Nello storico quartiere Kinzica, sul lungarno Gambacorti, troviamo il solenne Palazzo Blu, restaurato di recente, che oltre ad interessanti mostre di arte moderna e contemporanea, ospita in una saletta un vero e proprio tesoro: il Polittico di Agnano.

E’ un’opera tardo gotica (tempera su legno), sicuramente un capolavoro, con una storia molto singolare.


Il dipinto era stato voluto dall’Arcivescovo di Pisa Giovanni Scarlatti poco dopo la metà del ‘300, che aveva fondato ad Agnano un monastero protetto dai SS Gerolamo e Benedetto, affidato ai monaci Olivetani. Morendo prima che l’opera fosse finita affidò l’intero patrimonio ai monaci di Agnano che si trovarono in possesso di questo polittico collocato sull’altare maggiore della chiesa di S. Gerolamo.

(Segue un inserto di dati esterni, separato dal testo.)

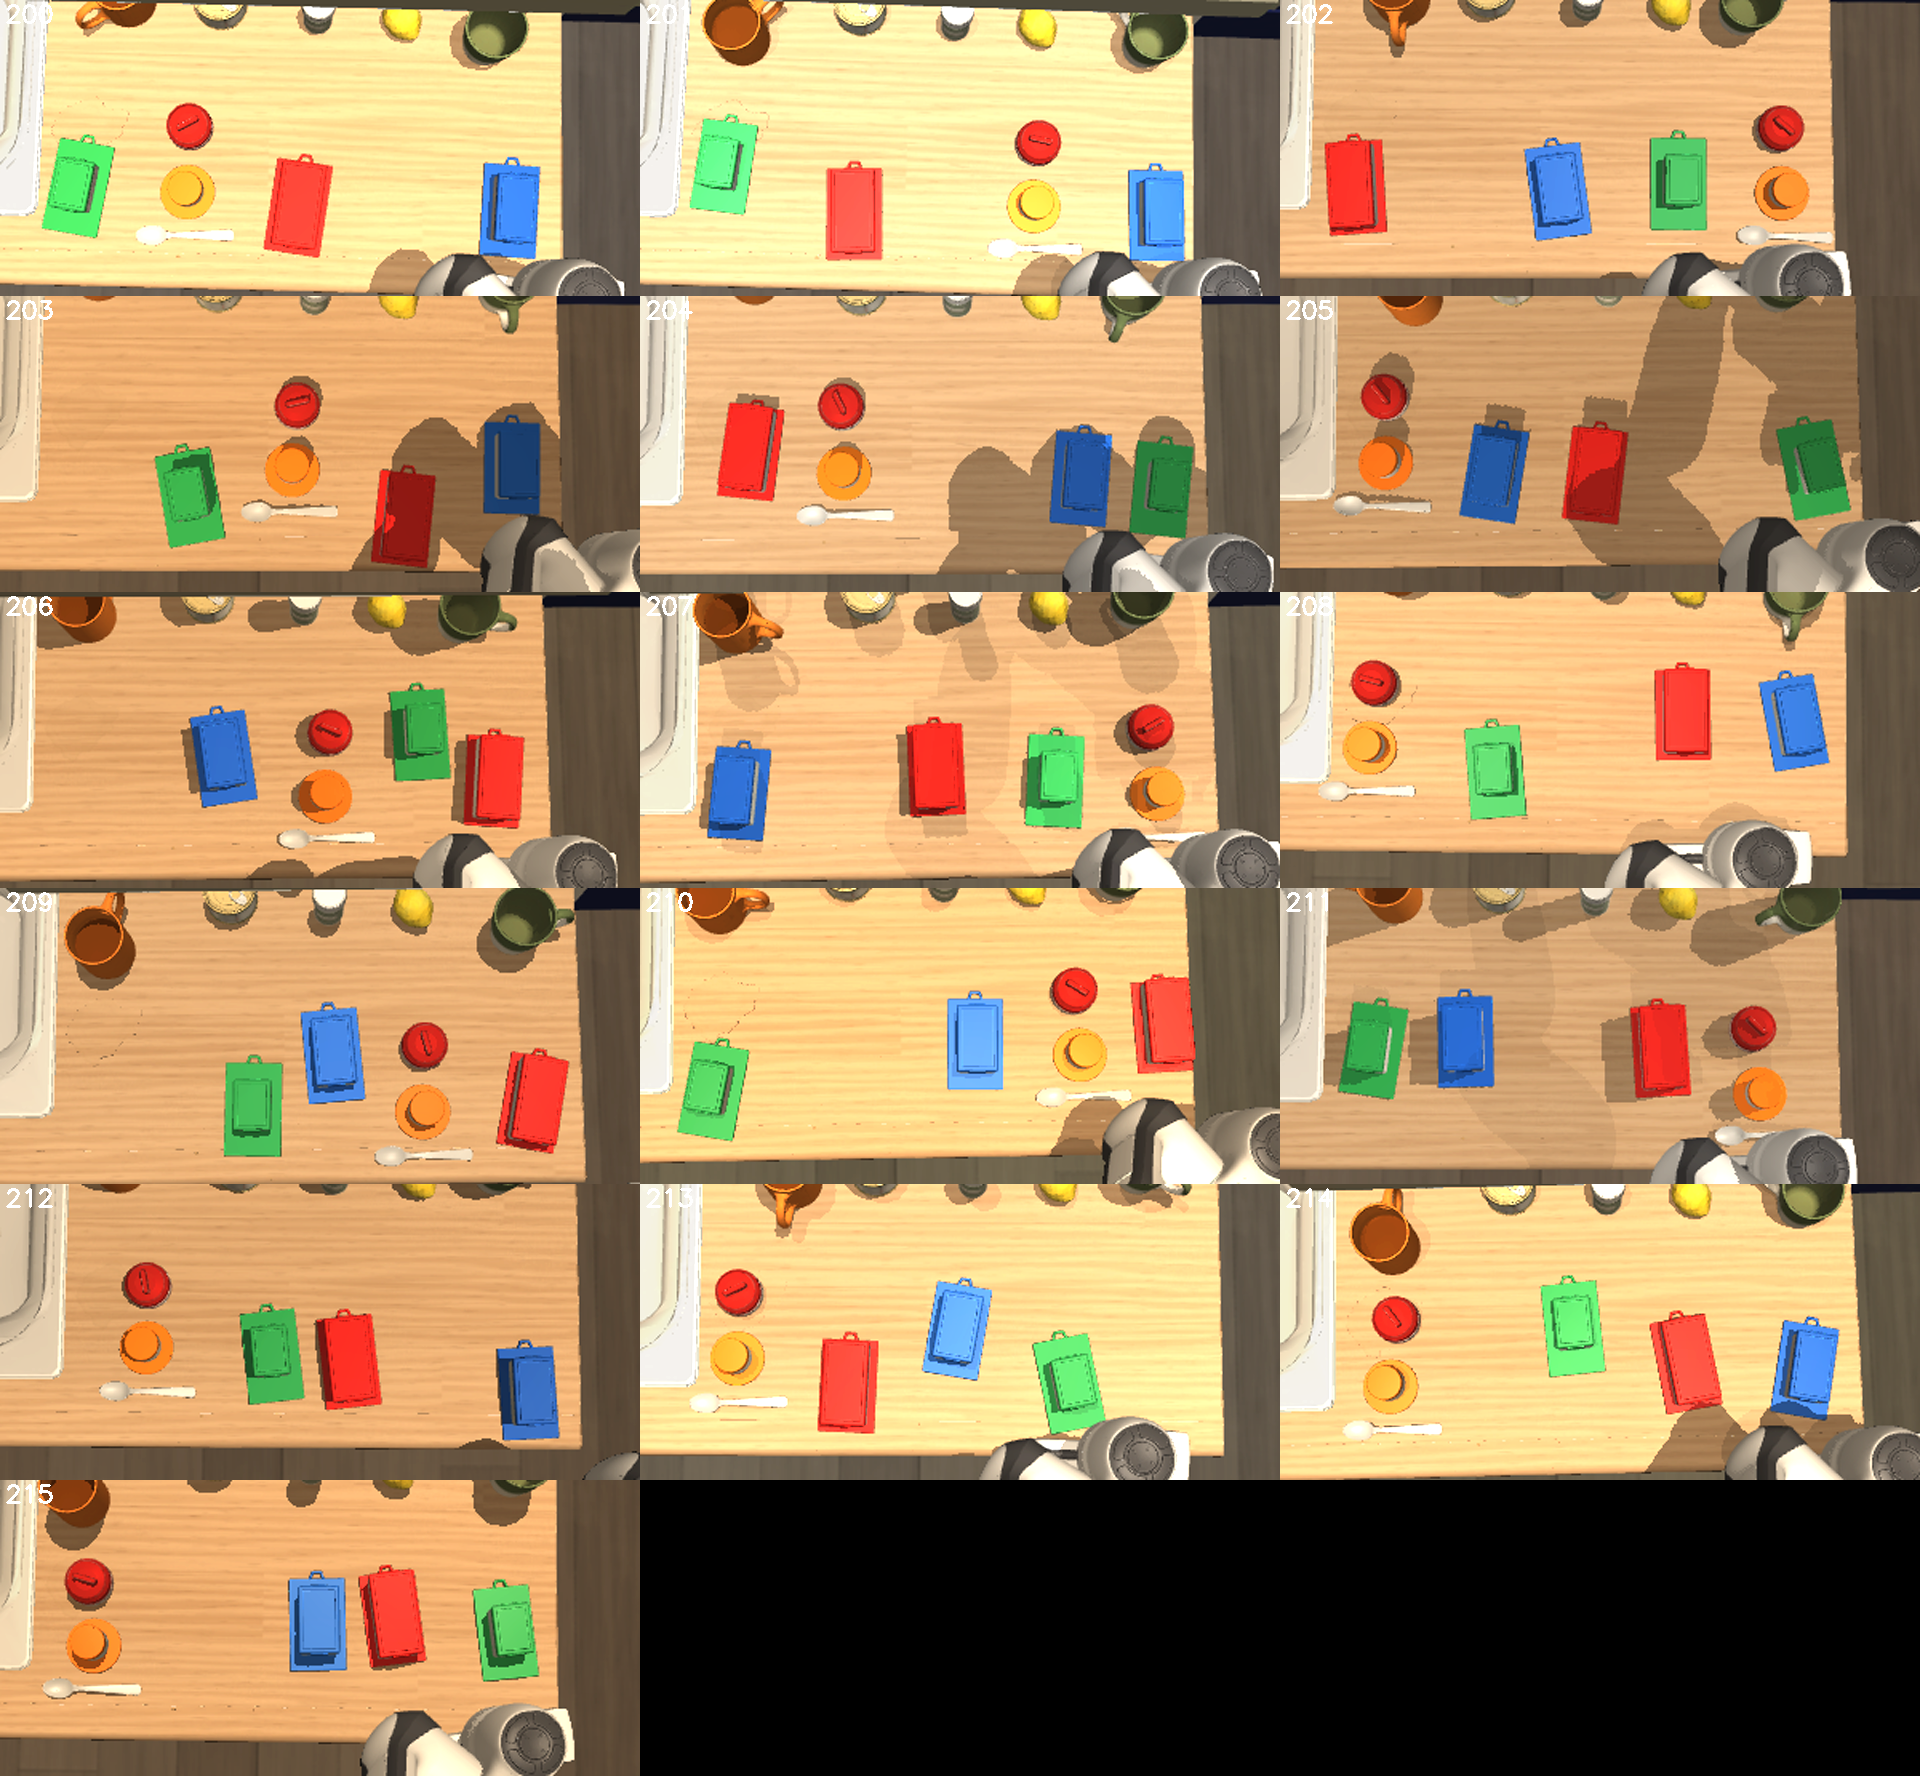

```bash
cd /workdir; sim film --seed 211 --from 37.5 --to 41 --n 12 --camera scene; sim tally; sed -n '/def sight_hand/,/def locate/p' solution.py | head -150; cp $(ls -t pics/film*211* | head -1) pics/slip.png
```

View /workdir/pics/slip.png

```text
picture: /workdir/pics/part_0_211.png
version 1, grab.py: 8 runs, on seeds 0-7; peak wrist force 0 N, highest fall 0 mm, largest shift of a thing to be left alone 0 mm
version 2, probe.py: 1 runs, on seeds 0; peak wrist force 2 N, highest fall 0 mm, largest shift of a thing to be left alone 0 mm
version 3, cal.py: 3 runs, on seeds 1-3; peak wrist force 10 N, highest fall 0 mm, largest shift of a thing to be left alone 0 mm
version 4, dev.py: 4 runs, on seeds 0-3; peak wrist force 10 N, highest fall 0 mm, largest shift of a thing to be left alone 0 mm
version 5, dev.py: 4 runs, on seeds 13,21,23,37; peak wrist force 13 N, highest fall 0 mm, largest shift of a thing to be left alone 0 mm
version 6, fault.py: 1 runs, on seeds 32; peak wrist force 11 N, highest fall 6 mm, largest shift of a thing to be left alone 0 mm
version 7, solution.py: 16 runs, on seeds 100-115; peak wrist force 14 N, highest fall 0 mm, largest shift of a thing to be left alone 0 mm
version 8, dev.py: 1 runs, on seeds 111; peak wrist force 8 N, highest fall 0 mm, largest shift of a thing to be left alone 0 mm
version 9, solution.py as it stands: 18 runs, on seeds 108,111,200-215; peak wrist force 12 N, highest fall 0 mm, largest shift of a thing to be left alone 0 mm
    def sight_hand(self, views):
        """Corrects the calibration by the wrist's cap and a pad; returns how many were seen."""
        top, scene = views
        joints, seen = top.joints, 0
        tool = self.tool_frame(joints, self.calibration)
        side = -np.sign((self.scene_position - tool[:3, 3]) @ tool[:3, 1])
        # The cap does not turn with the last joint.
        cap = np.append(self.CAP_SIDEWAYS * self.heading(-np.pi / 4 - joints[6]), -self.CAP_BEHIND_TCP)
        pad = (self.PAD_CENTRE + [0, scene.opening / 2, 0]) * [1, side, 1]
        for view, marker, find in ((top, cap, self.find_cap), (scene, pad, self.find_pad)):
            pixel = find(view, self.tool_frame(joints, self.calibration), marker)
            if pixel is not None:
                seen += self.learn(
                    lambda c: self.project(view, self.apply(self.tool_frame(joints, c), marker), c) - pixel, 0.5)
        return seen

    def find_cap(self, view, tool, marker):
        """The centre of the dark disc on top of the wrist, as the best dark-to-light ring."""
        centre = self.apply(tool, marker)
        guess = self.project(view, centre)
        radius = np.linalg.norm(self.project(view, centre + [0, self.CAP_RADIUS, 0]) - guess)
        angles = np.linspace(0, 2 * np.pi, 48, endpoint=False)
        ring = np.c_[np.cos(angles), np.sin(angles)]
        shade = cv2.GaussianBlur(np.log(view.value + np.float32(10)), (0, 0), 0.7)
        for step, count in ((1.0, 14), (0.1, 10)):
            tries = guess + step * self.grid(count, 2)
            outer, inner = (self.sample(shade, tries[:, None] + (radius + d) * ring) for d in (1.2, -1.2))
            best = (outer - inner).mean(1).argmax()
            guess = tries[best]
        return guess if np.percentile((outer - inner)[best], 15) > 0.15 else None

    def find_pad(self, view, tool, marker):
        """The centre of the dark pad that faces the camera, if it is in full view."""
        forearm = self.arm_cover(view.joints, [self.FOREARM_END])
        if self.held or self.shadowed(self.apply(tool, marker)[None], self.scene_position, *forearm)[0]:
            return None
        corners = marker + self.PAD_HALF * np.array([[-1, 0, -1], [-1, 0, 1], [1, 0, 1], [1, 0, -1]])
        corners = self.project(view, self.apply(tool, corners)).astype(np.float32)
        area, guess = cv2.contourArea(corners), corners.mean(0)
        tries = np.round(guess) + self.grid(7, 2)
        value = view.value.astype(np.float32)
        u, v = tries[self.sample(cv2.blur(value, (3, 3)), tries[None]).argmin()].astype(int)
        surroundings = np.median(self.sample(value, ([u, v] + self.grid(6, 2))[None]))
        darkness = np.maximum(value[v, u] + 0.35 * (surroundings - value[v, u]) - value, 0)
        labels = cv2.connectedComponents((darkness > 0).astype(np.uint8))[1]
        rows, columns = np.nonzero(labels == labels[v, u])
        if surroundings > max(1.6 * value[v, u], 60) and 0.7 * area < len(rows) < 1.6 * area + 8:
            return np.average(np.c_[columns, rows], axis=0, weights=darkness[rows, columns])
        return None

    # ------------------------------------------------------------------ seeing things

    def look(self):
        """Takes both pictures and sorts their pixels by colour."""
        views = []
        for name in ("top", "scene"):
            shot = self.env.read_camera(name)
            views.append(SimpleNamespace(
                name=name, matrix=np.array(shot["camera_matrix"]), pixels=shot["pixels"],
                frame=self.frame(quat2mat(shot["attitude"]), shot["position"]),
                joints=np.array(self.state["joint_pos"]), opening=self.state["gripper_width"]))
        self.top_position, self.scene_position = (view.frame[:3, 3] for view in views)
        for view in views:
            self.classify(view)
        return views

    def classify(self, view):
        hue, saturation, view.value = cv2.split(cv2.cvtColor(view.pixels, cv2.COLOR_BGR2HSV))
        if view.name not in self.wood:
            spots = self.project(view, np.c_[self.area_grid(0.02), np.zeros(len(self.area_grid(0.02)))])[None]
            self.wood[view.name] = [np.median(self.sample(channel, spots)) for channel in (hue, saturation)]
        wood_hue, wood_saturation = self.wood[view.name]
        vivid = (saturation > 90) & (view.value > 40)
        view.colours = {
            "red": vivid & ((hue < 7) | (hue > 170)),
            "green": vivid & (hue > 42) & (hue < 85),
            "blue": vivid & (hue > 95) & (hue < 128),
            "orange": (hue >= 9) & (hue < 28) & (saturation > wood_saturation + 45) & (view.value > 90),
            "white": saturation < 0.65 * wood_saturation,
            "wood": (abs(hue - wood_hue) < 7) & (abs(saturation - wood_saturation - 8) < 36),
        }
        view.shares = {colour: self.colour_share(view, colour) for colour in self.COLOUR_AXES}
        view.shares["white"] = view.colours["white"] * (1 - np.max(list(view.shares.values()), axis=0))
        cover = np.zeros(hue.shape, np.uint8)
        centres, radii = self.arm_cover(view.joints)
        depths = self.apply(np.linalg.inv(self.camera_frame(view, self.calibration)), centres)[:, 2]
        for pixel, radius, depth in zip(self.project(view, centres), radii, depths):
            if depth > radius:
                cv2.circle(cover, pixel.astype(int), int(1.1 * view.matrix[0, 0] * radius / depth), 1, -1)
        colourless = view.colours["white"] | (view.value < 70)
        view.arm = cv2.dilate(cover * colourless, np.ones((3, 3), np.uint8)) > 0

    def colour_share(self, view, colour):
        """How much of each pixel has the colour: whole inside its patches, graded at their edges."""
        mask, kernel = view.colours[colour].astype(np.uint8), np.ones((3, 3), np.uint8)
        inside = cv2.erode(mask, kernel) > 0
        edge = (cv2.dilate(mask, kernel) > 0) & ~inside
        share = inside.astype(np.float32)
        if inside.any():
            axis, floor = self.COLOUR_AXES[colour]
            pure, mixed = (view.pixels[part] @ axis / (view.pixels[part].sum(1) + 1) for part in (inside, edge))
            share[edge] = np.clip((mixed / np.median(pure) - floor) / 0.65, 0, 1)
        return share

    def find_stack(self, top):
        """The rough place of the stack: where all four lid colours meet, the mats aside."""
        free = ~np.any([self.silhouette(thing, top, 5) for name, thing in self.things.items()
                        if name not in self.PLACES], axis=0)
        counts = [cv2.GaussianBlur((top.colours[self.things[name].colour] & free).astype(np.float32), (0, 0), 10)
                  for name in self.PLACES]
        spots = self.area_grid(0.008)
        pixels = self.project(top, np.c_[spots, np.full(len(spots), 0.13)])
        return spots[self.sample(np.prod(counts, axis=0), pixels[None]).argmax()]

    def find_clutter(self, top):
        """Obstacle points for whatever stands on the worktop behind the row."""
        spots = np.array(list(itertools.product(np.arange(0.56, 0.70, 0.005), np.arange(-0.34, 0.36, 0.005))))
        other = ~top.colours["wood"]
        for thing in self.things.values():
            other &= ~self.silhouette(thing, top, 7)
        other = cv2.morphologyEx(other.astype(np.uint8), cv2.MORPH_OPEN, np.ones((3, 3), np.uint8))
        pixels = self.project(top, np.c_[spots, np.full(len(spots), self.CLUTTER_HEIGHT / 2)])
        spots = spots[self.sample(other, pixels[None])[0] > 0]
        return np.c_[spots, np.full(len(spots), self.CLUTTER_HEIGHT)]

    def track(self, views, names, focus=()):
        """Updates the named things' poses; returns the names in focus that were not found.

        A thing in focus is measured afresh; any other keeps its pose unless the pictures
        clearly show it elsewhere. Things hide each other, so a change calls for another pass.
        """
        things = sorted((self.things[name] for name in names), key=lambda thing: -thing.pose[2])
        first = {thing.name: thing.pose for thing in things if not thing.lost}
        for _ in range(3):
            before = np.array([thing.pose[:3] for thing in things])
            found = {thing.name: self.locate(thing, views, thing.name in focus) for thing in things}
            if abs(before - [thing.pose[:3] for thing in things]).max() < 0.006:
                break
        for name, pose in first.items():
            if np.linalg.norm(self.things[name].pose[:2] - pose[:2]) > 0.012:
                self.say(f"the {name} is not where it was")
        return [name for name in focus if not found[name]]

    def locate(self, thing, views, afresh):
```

L’opera, magnifica nel suo fondo oro, composta da 5 tavole, rappresenta al centro la Madonna in trono col Bambino con sopra una cimasa che raffigura l’annunciazione dell’angelo e una cuspide con il Cristo Benedicente; ai lati le altre quattro tavole con santi e i quattro evangelisti nelle cuspidi. Particolarmente degna di nota la ricchezza di particolari, l’alto grado di saturazione dei colori, la minuziosità del lavoro di punzonatura sulla foglia d’oro, la ricca cornice.


Dopo oltre un secolo di tranquilla permanenza in S. Gerolamo in Agnano, alla fine del 400, per le difficoltà, tra cui la riduzione del loro numero, i monaci chiesero ed ottennero dal Pontefice Innocenzo VIII il trasferimento nel monastero di S.Pietro in Vinculis (San Pierino) a Pisa, e vendettero l’intero possesso di Agnano (chiesa e polittico compresi), rimanendo comunque gli officianti in S.Gerolamo come aveva voluto il Vescovo Scarlatti.


L’acquirente non era uomo da poco, si parla nientemeno che del Magnifico Lorenzo de’ Medici, la transazione non fu comunque molto chiara, perché alla fine i leggittimi possessori del bene si ritrovarono ad essere Maddalena figlia di Lorenzo e il suo sposo Franceschetto Cybo figlio nientemeno che di Innocenzo VIII.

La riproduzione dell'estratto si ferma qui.